All of the top teams have put a lot of effort into making sure they can normalize their array as far as possible within the new rules. The top teams are disproportionately represented among the teams that are tilting their whole cars (Stanford, Punch, WSU, Tokai, UKZN, and maybe Kogakuin).
Cruiser: I'm still convinced that Kogakuin is going run away with it, but honestly, I have no idea what to expect for 2nd place. Bochum, Minnesota, and Tehran are the only three teams that have anything even resembling an array normalization plan - UNSW, IVE, and Eindhoven all only pop the trunk panel up, while ITS, Lodz, and Kogakuin tilt the car backwards very slightly with stands of some sort. SunSpec tilts their array slightly (well under 45 degrees from horizontal).
I think the top four teams from last year (Eindhoven, Bochum, UNSW, and Minnesota) are the teams to watch for 2nd place.
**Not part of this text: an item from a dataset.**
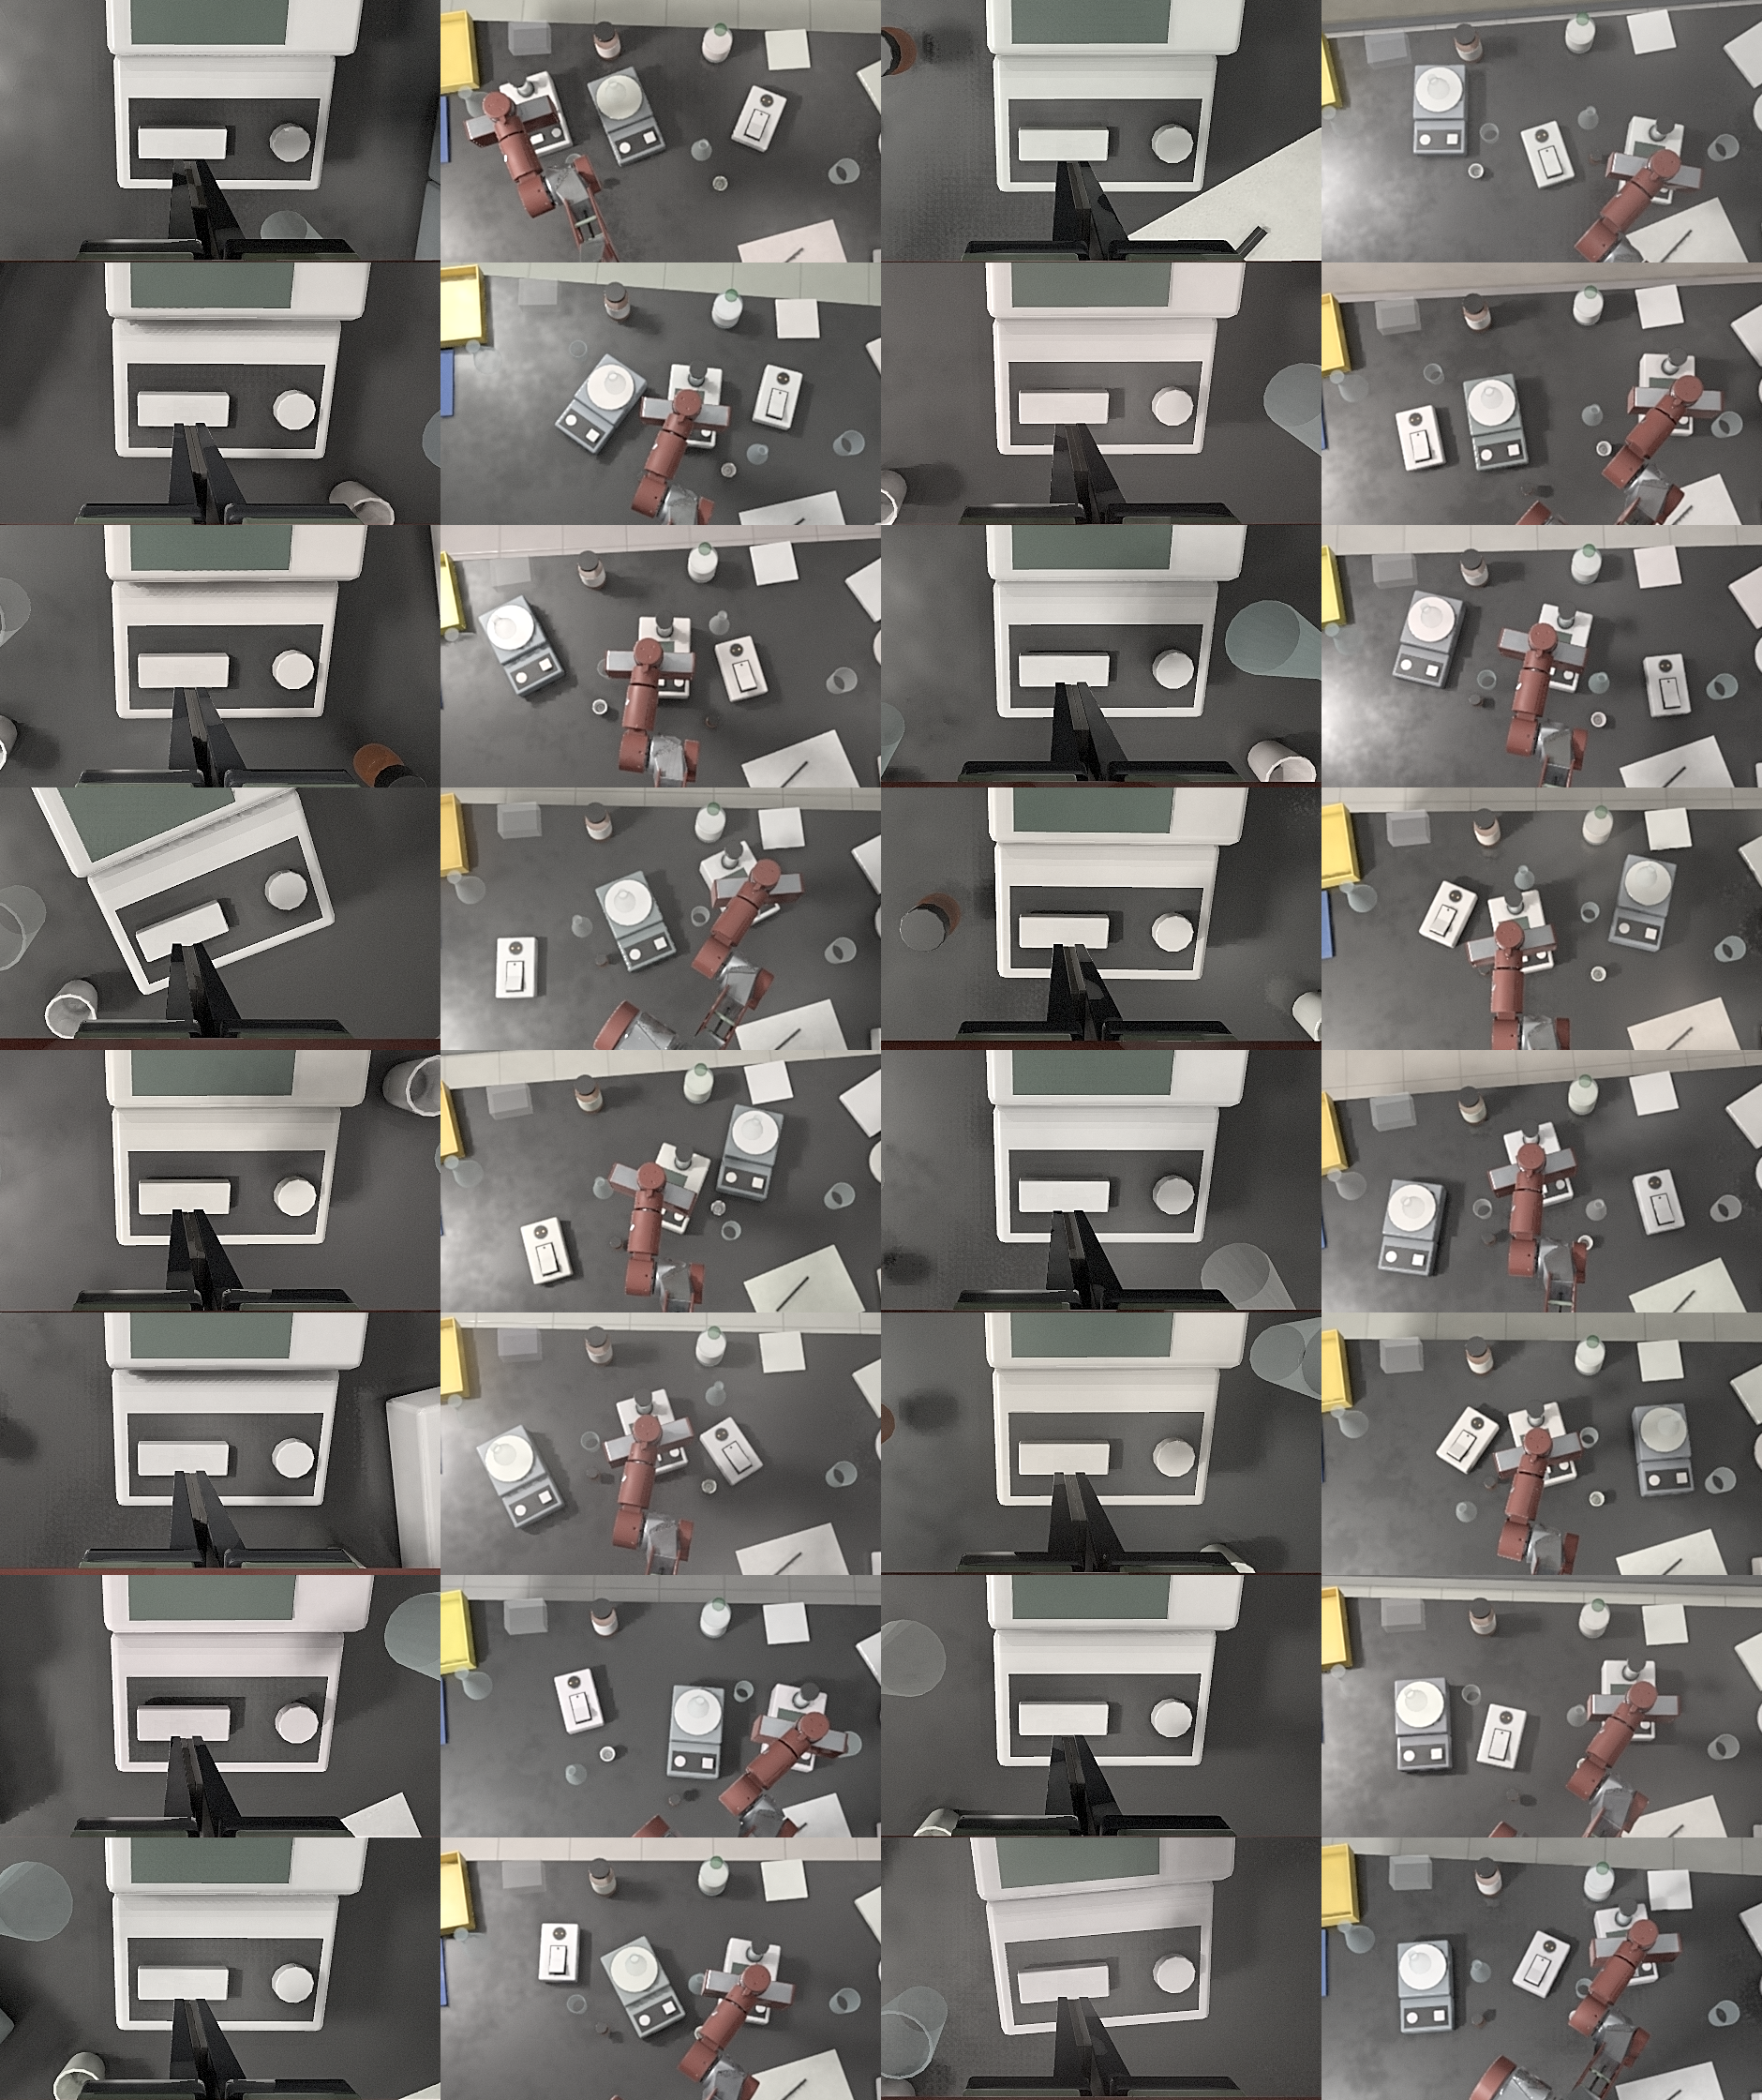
Tentatively, Minnesota and Eindhoven may have an edge over Bochum and UNSW - they have a LOT more array on their cars, and that's going to matter much more this year. But without knowing aero drag values for each car, I'm really just guessing.
The cars from Tehran, SunSpec, and particularly Lodz all have potential, but I'm not sure what to expect from the teams.
Whelp, that's all I've got tonight. See you tomorrow, folks! I'm going to be out at Hidden Valley all day trying to get some sweet action shots.